I have just made my Saving Throw vs. Data Dump, and so will spare you the full rundown on My Life and Hard Times. These days, most of my functional internet presence is on Daily Kos, although substaintial traces of me can also be found at Flickr.
A few years ago, a friend invited me to join his group blog, which suited me as I was deathly afraid that if I started my own blog, my health would lead me to disappoint people by being unable to keep up with it; by joining a group blog, I felt reassured that there would be less (self-inflicted) pressure on me to carry the load, as there would be other people contributing.
Which is how, some months later, I wound up in charge of the blog.
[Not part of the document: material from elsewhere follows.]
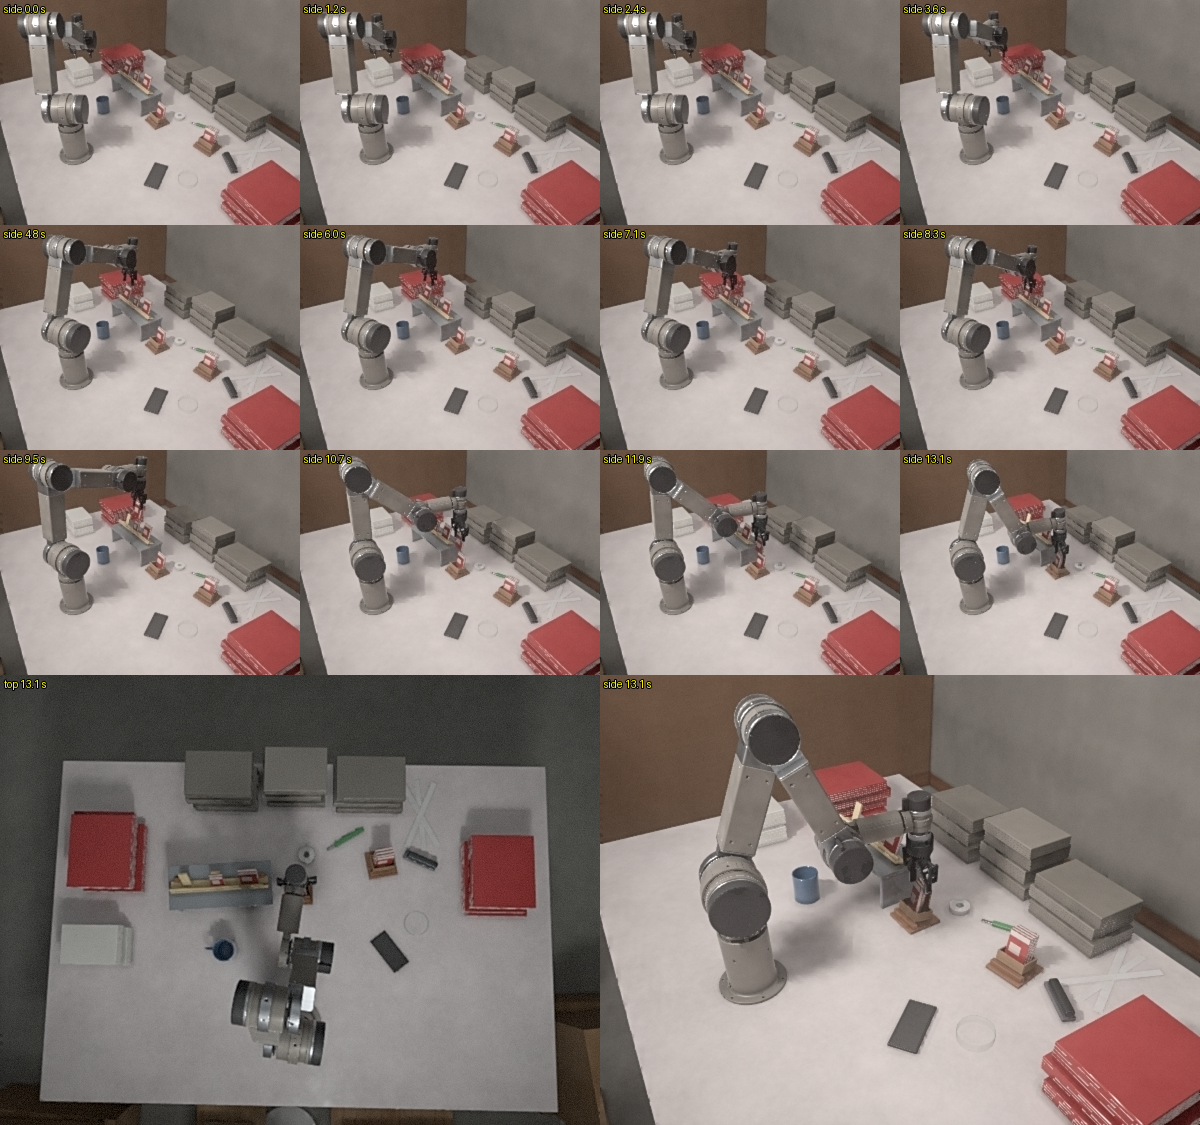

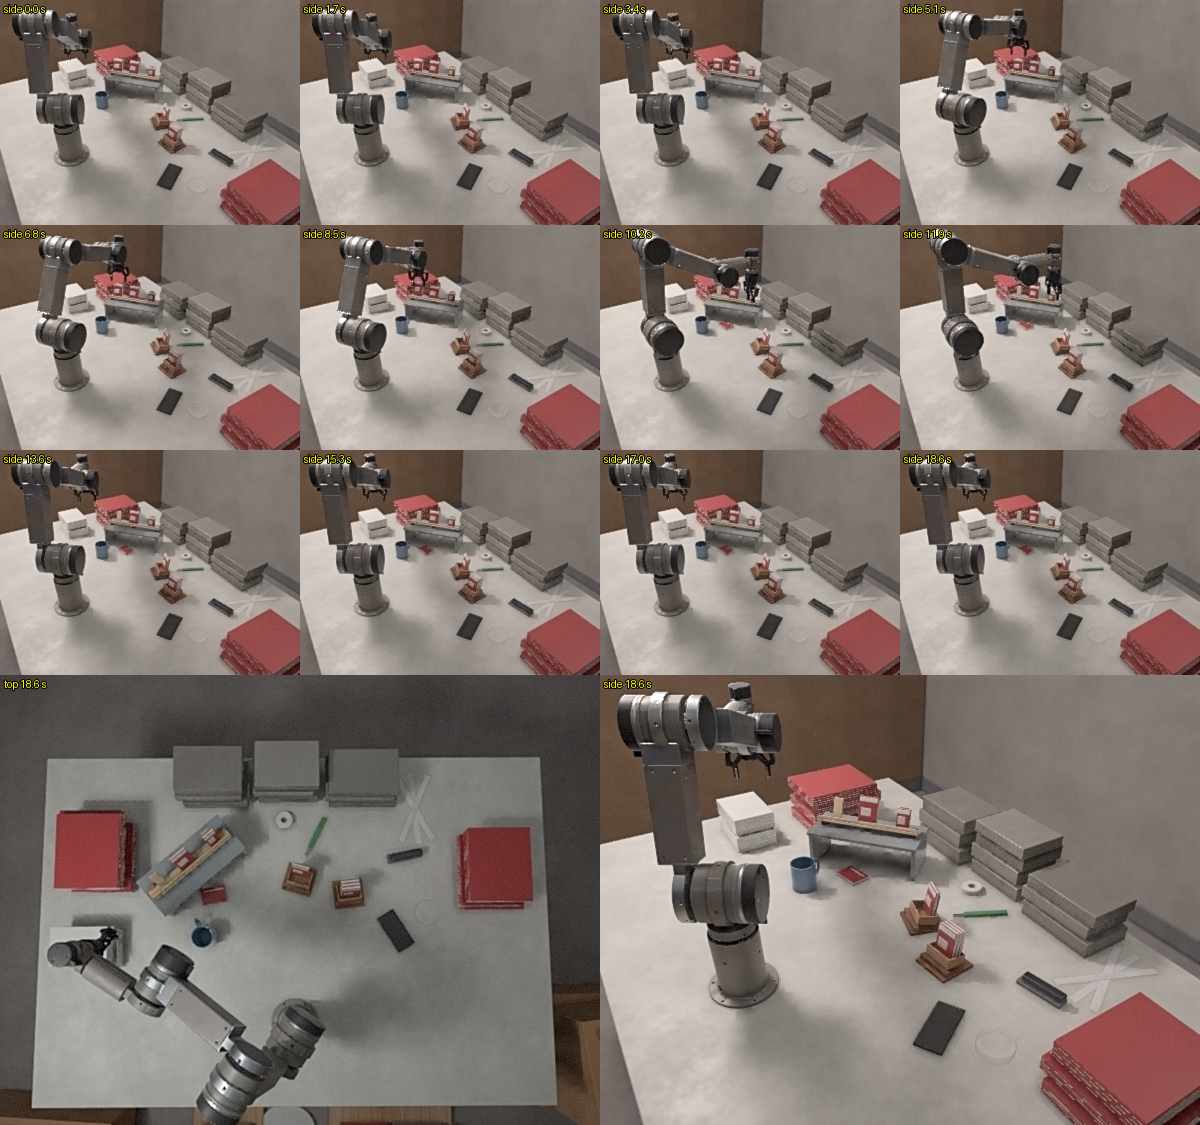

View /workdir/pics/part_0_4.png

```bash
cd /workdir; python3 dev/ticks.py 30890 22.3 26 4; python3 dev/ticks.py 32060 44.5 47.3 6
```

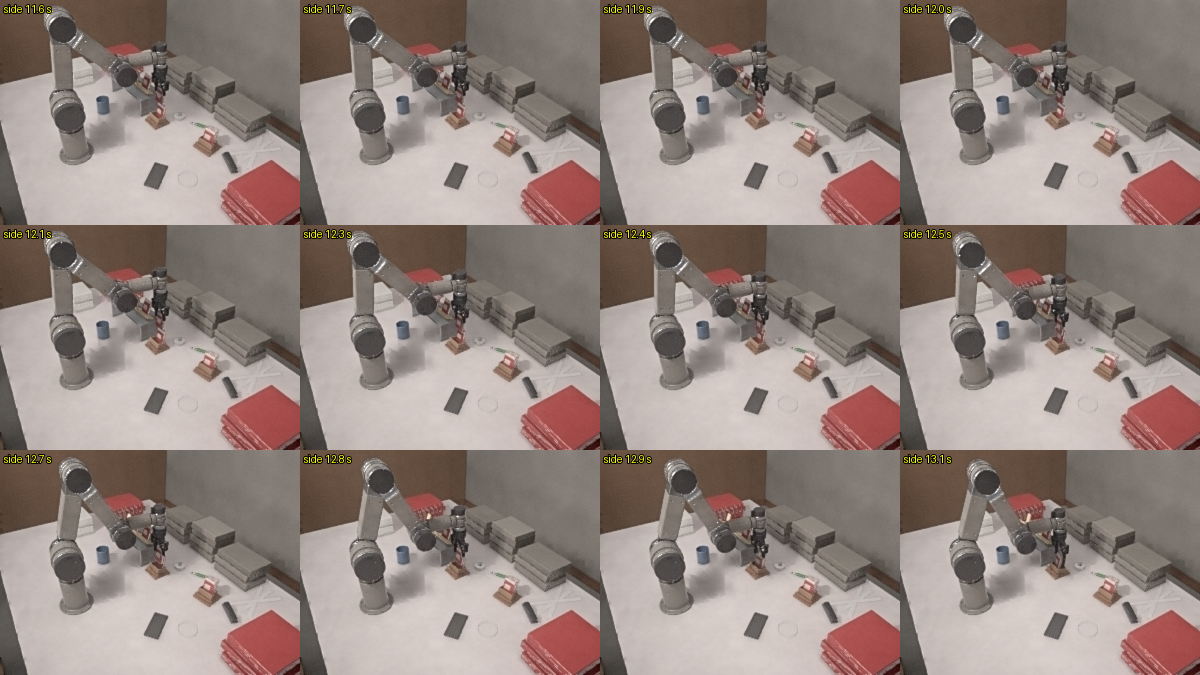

Needless to say, I drove it straight into a ditch, as contributions from the other participants all waned over following months at the same time as I myself did; my last post (regarding the vital topic of Lesbian Dalek Bondage Porn) was on January 6 of last year (Will Frank, who also comments here from time to time, soldiered bravely on with a couple of further posts over the next few months).
Eventually, the original owner, who still held the domain name it had been using, let us know he was pulling the plug; undaunted, I moved everything back to Blogspot for hosting, and planned a major relaunch late last year — just in time for Blogger to lock me (and everyone else) out of our own blog as a side-effect of their "upgrade." My best guess as to what happened is that despite the fact that he was no longer a part of it at all, Blogger still associated the blog with its original owner; so when everything got reset in the upgrade, he was the only one who could open the door to let us all back in to the blog. However, since he had moved on long before, he did not have a Blogger "2.0" logon. I submitted a support ticket to Blogger, mentioning that I (the blog's "owner") and all of the other editors were now locked out of our own blog; several months later, they got back to me with a reply, saying, basically, "Hey, that's too bad — you really should get the owner to let you back in!"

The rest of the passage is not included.